Bajpai, Nirupam; Sachs, Jeffrey D.

An attempt is made in this paper to examine the tendency towards convergence of income levels among the states of India over the period 1961-93. We find convergence of per capita income levels only during the first sub-period, that is, 1961-71. For the remaining two sub-periods, 1972-82 and 1983-93 we find evidence for per capita income levels to be diverging, although not significantly. We suggest that convergence during the period 1961-71 is primarily due to the impressive growth in the agricultural sector as a result of the green revolution.

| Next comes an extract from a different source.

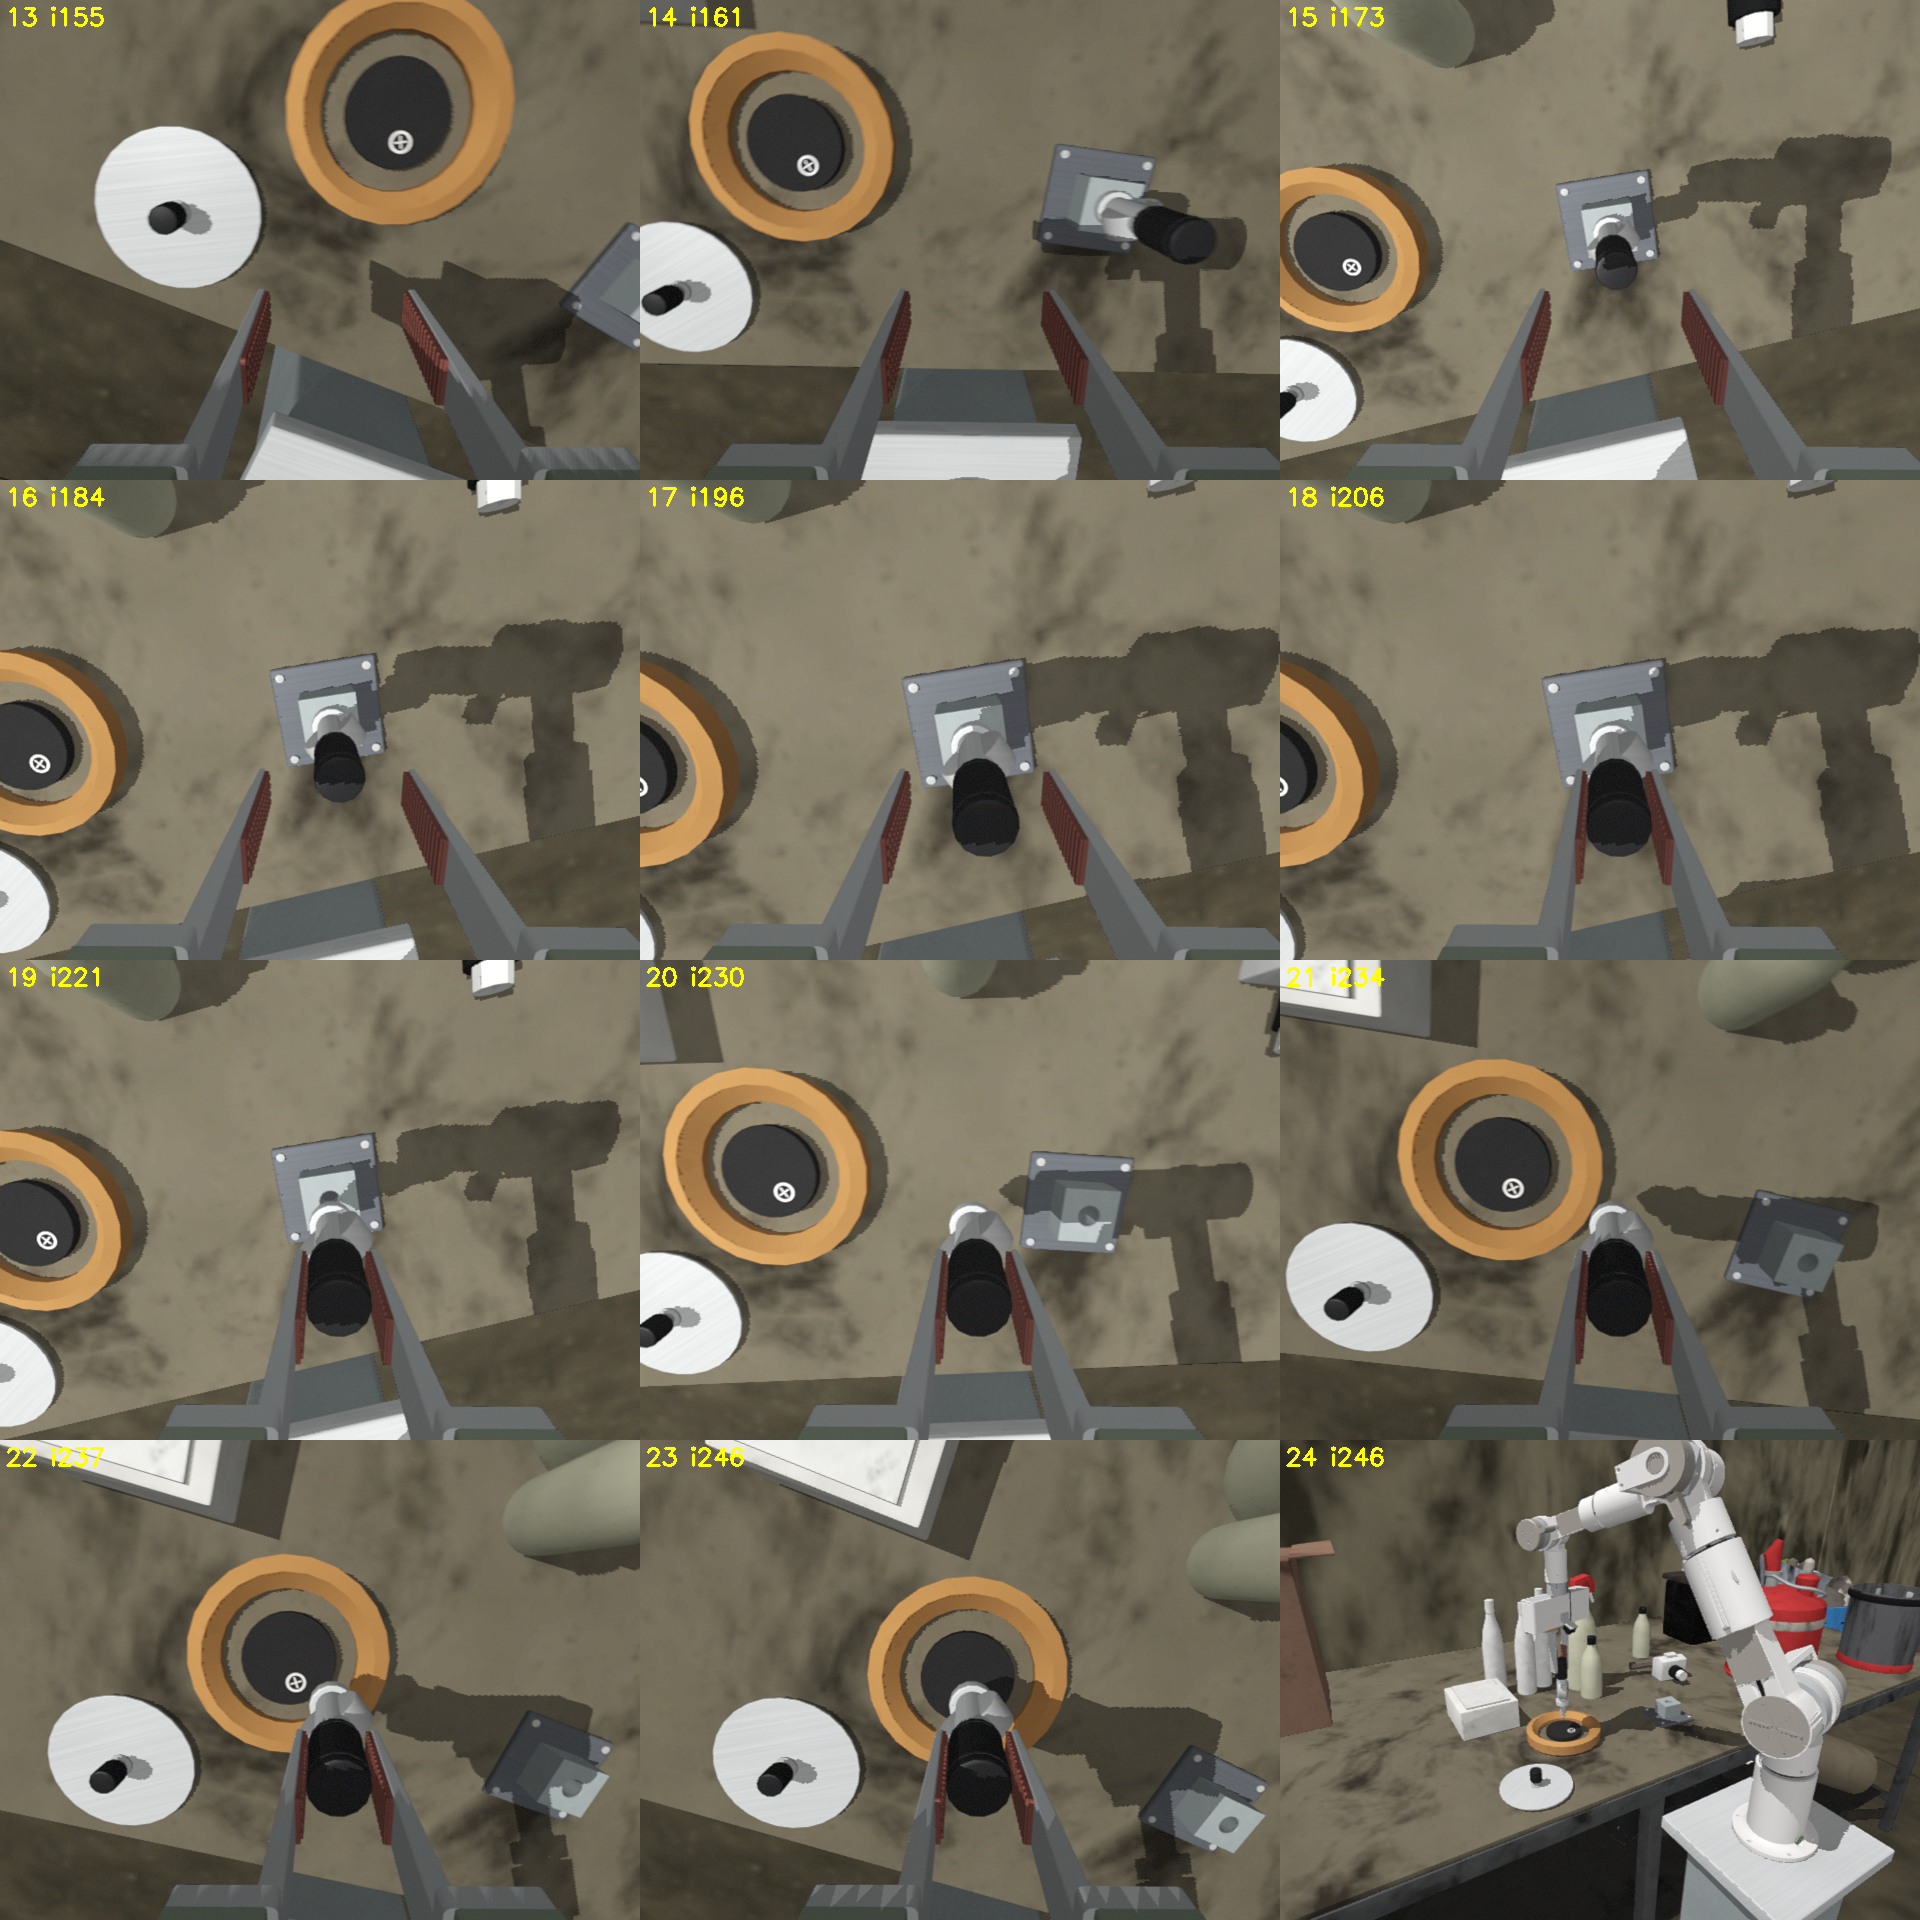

The slowing down of the industrial growth during the 1970s and the emergence of a city based pattern of industrial development which was concentrated only in a few regions seems to be the reason for the divergence seen during this sub-period. While there was a considerable step-up in India's GDP growth over the 1980s, however, the poor states were not able to catch up with their rich counterparts and the income levels continued to show divergence as in the earlier period. India's development strategy up until 1991 characterized by planning and state-led industrialization failed to reduce regional disparities in any meaningful manner. Four decades of planned economic development could not provide the necessary growth impetus for the poor and lagging states. With the launching of economic reforms in 1991 it may be reasonable to expect some states to surge ahead rapidly and that states, such as Karnataka, Kerala, Tamil Nadu and West Bengal may gain more from reforms in the initial stages rather than Uttar Pradesh, Madhya Pradesh or Bihar.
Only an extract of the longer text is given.